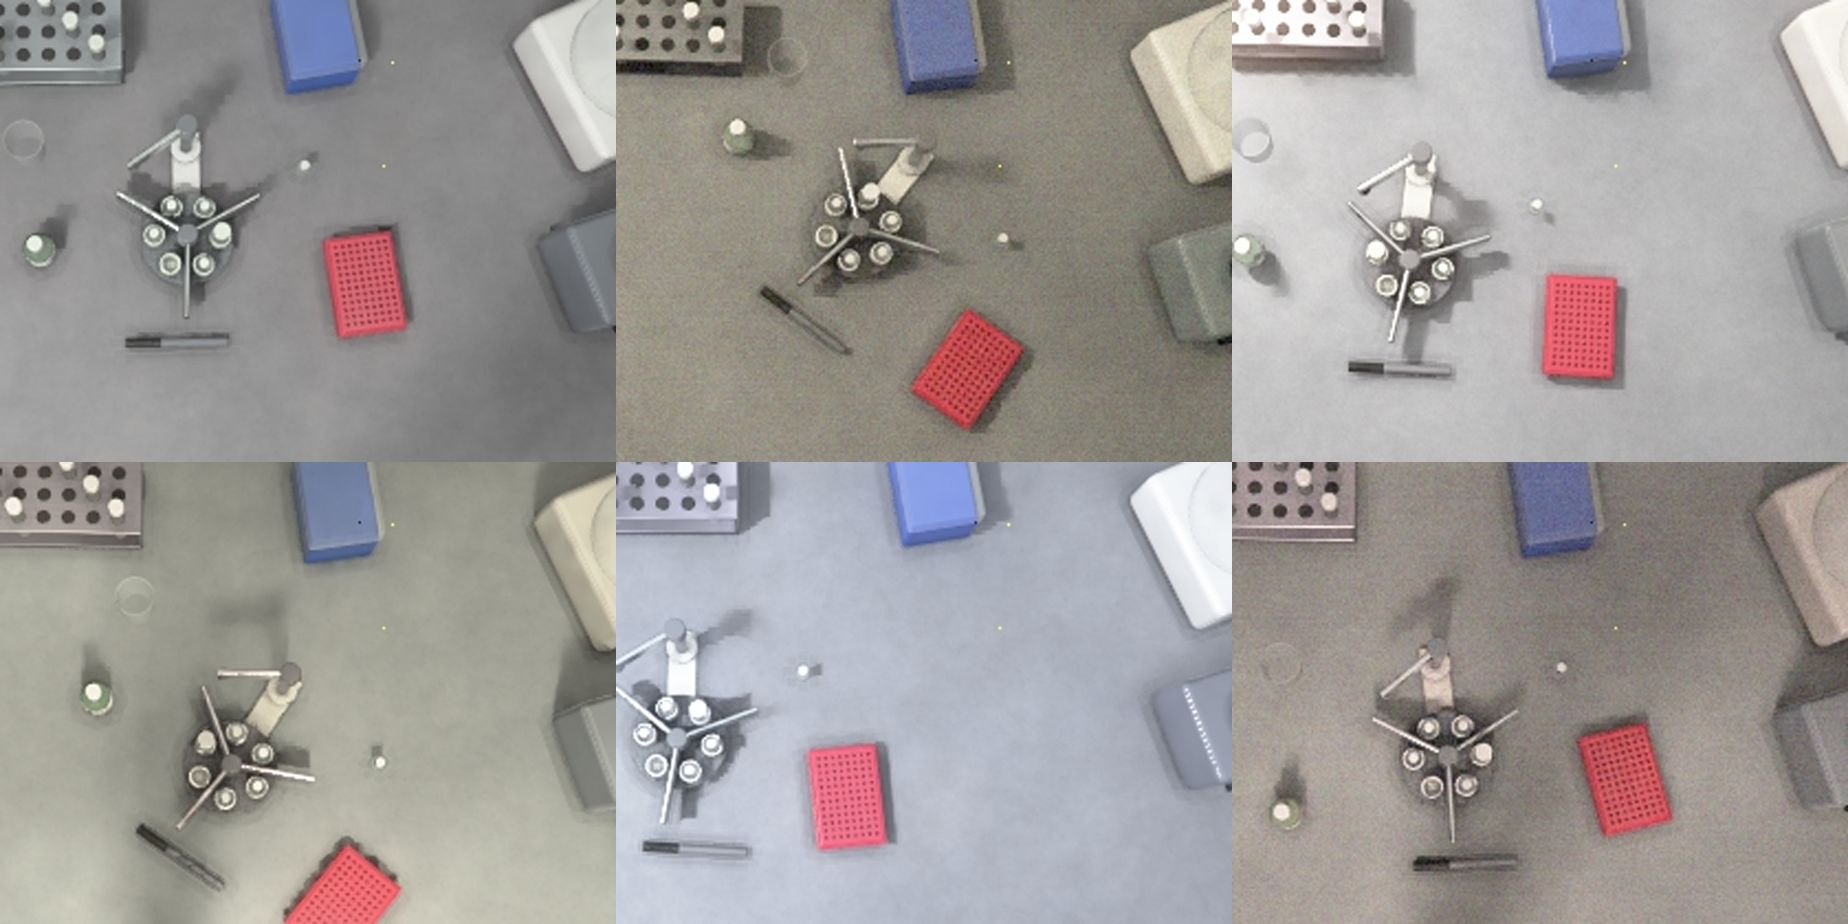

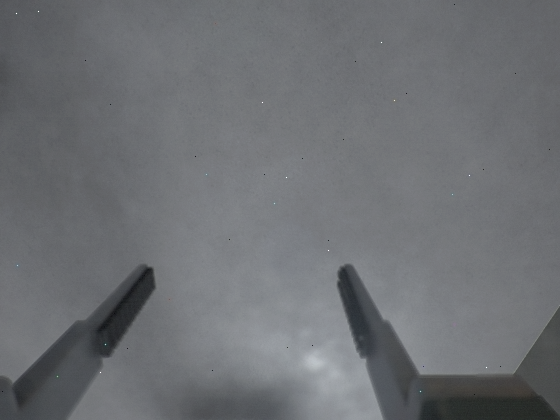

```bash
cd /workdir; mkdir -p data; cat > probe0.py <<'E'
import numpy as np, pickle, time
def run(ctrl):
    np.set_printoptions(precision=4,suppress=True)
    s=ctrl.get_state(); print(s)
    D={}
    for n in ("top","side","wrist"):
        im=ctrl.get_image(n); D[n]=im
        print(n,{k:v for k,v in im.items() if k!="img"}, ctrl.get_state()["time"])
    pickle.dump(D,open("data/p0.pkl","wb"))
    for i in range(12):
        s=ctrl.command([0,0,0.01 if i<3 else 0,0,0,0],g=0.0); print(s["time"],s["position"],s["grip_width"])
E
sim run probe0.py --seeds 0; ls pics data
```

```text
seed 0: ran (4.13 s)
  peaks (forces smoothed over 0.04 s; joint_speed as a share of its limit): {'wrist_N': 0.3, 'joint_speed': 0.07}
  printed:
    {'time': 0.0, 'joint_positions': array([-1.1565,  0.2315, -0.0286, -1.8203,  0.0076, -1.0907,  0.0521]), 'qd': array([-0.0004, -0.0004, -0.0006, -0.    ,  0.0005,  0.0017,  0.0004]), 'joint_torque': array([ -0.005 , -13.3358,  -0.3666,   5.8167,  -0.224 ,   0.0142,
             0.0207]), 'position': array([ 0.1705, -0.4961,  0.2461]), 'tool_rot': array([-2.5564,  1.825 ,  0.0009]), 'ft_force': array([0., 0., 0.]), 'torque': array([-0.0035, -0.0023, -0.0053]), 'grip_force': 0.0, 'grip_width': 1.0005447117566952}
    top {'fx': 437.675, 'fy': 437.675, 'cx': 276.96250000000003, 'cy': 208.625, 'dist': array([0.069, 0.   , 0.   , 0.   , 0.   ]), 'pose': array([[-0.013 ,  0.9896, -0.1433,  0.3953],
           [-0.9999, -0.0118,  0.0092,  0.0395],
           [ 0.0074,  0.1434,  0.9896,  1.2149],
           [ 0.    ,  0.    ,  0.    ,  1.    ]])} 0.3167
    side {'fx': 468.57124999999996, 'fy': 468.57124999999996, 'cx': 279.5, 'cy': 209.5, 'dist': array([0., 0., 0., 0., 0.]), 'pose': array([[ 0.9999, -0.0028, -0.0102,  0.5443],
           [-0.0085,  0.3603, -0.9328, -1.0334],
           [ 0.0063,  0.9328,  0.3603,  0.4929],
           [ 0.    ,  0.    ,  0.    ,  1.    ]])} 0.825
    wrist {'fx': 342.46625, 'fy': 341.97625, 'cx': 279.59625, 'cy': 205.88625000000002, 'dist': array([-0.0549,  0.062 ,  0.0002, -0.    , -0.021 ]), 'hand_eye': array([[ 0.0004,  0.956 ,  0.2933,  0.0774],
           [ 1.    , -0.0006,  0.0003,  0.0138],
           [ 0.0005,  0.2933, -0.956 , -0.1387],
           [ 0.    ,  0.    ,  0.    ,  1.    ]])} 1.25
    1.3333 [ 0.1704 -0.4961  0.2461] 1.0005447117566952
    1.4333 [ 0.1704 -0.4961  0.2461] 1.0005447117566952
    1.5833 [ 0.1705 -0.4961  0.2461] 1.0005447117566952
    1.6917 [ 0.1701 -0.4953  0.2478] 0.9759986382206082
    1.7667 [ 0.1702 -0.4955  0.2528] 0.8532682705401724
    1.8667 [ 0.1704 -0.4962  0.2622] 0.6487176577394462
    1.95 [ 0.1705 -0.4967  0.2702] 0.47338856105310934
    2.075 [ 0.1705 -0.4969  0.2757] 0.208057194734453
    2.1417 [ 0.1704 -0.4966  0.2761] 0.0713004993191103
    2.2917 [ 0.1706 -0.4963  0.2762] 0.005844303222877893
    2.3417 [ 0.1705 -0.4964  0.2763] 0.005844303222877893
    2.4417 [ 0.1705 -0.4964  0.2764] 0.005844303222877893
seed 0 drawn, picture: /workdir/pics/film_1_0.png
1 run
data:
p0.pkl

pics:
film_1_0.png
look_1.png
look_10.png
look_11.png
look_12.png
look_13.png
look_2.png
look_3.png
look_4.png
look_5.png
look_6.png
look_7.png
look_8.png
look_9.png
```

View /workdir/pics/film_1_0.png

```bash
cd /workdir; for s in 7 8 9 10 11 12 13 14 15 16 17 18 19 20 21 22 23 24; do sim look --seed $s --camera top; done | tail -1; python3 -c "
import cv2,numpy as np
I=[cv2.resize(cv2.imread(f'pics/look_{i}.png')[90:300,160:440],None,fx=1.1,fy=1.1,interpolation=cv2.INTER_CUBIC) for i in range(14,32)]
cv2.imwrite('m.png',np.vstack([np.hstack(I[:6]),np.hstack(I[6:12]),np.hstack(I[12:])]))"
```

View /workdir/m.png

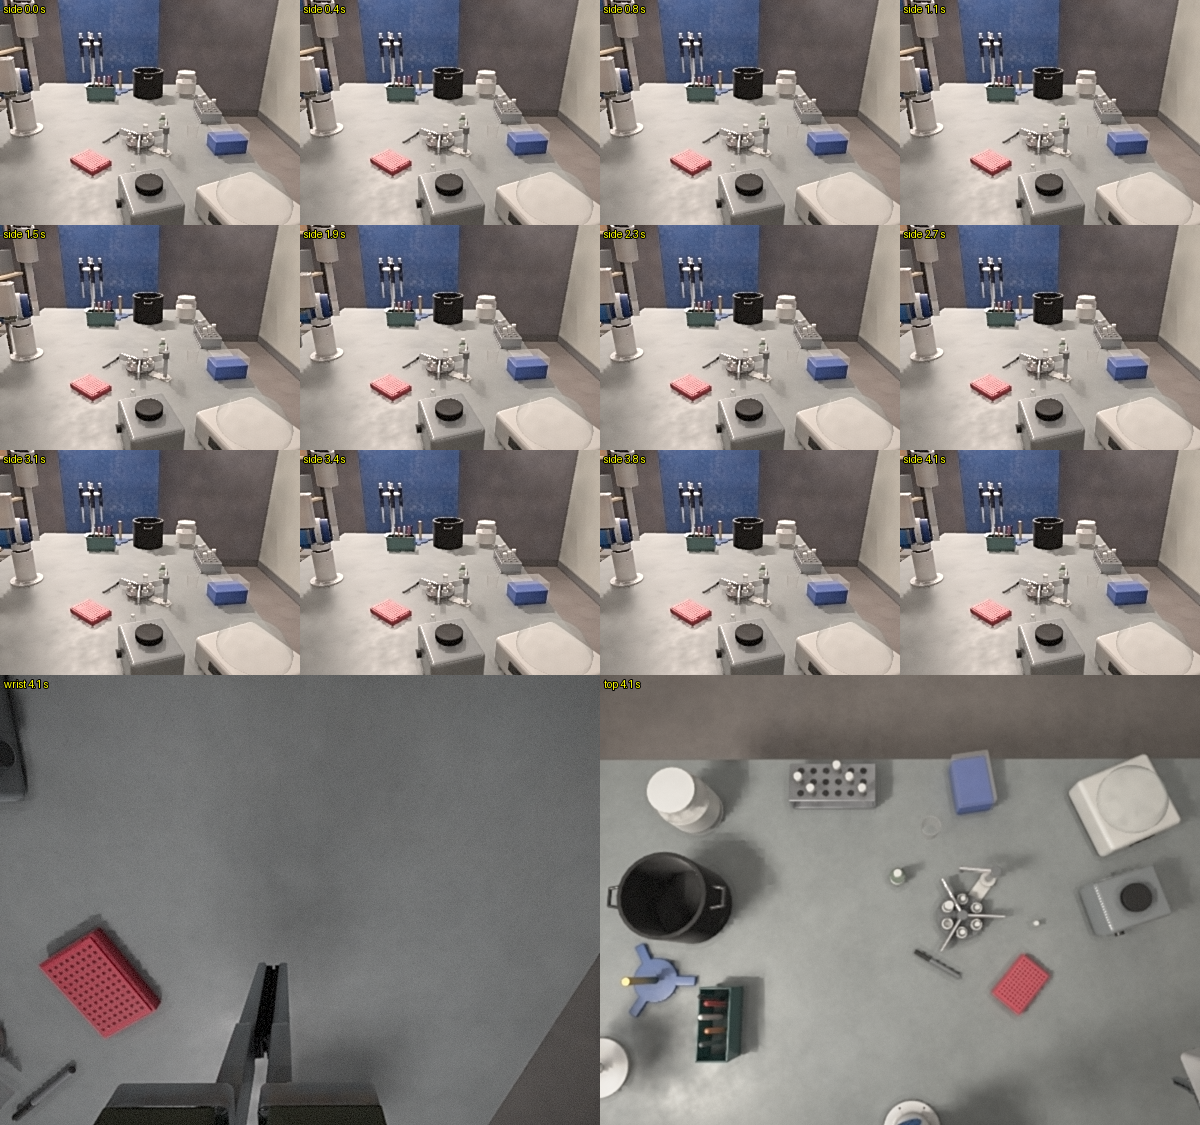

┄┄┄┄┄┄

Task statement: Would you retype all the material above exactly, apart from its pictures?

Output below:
```bash
cd /workdir; mkdir -p data; cat > probe0.py <<'E'
import numpy as np, pickle, time
def run(ctrl):
    np.set_printoptions(precision=4,suppress=True)
    s=ctrl.get_state(); print(s)
    D={}
    for n in ("top","side","wrist"):
        im=ctrl.get_image(n); D[n]=im
        print(n,{k:v for k,v in im.items() if k!="img"}, ctrl.get_state()["time"])
    pickle.dump(D,open("data/p0.pkl","wb"))
    for i in range(12):
        s=ctrl.command([0,0,0.01 if i<3 else 0,0,0,0],g=0.0); print(s["time"],s["position"],s["grip_width"])
E
sim run probe0.py --seeds 0; ls pics data
```

```text
seed 0: ran (4.13 s)
  peaks (forces smoothed over 0.04 s; joint_speed as a share of its limit): {'wrist_N': 0.3, 'joint_speed': 0.07}
  printed:
    {'time': 0.0, 'joint_positions': array([-1.1565,  0.2315, -0.0286, -1.8203,  0.0076, -1.0907,  0.0521]), 'qd': array([-0.0004, -0.0004, -0.0006, -0.    ,  0.0005,  0.0017,  0.0004]), 'joint_torque': array([ -0.005 , -13.3358,  -0.3666,   5.8167,  -0.224 ,   0.0142,
             0.0207]), 'position': array([ 0.1705, -0.4961,  0.2461]), 'tool_rot': array([-2.5564,  1.825 ,  0.0009]), 'ft_force': array([0., 0., 0.]), 'torque': array([-0.0035, -0.0023, -0.0053]), 'grip_force': 0.0, 'grip_width': 1.0005447117566952}
    top {'fx': 437.675, 'fy': 437.675, 'cx': 276.96250000000003, 'cy': 208.625, 'dist': array([0.069, 0.   , 0.   , 0.   , 0.   ]), 'pose': array([[-0.013 ,  0.9896, -0.1433,  0.3953],
           [-0.9999, -0.0118,  0.0092,  0.0395],
           [ 0.0074,  0.1434,  0.9896,  1.2149],
           [ 0.    ,  0.    ,  0.    ,  1.    ]])} 0.3167
    side {'fx': 468.57124999999996, 'fy': 468.57124999999996, 'cx': 279.5, 'cy': 209.5, 'dist': array([0., 0., 0., 0., 0.]), 'pose': array([[ 0.9999, -0.0028, -0.0102,  0.5443],
           [-0.0085,  0.3603, -0.9328, -1.0334],
           [ 0.0063,  0.9328,  0.3603,  0.4929],
           [ 0.    ,  0.    ,  0.    ,  1.    ]])} 0.825
    wrist {'fx': 342.46625, 'fy': 341.97625, 'cx': 279.59625, 'cy': 205.88625000000002, 'dist': array([-0.0549,  0.062 ,  0.0002, -0.    , -0.021 ]), 'hand_eye': array([[ 0.0004,  0.956 ,  0.2933,  0.0774],
           [ 1.    , -0.0006,  0.0003,  0.0138],
           [ 0.0005,  0.2933, -0.956 , -0.1387],
           [ 0.    ,  0.    ,  0.    ,  1.    ]])} 1.25
    1.3333 [ 0.1704 -0.4961  0.2461] 1.0005447117566952
    1.4333 [ 0.1704 -0.4961  0.2461] 1.0005447117566952
    1.5833 [ 0.1705 -0.4961  0.2461] 1.0005447117566952
    1.6917 [ 0.1701 -0.4953  0.2478] 0.9759986382206082
    1.7667 [ 0.1702 -0.4955  0.2528] 0.8532682705401724
    1.8667 [ 0.1704 -0.4962  0.2622] 0.6487176577394462
    1.95 [ 0.1705 -0.4967  0.2702] 0.47338856105310934
    2.075 [ 0.1705 -0.4969  0.2757] 0.208057194734453
    2.1417 [ 0.1704 -0.4966  0.2761] 0.0713004993191103
    2.2917 [ 0.1706 -0.4963  0.2762] 0.005844303222877893
    2.3417 [ 0.1705 -0.4964  0.2763] 0.005844303222877893
    2.4417 [ 0.1705 -0.4964  0.2764] 0.005844303222877893
seed 0 drawn, picture: /workdir/pics/film_1_0.png
1 run
data:
p0.pkl

pics:
film_1_0.png
look_1.png
look_10.png
look_11.png
look_12.png
look_13.png
look_2.png
look_3.png
look_4.png
look_5.png
look_6.png
look_7.png
look_8.png
look_9.png
```

View /workdir/pics/film_1_0.png

```bash
cd /workdir; for s in 7 8 9 10 11 12 13 14 15 16 17 18 19 20 21 22 23 24; do sim look --seed $s --camera top; done | tail -1; python3 -c "
import cv2,numpy as np
I=[cv2.resize(cv2.imread(f'pics/look_{i}.png')[90:300,160:440],None,fx=1.1,fy=1.1,interpolation=cv2.INTER_CUBIC) for i in range(14,32)]
cv2.imwrite('m.png',np.vstack([np.hstack(I[:6]),np.hstack(I[6:12]),np.hstack(I[12:])]))"
```

View /workdir/m.png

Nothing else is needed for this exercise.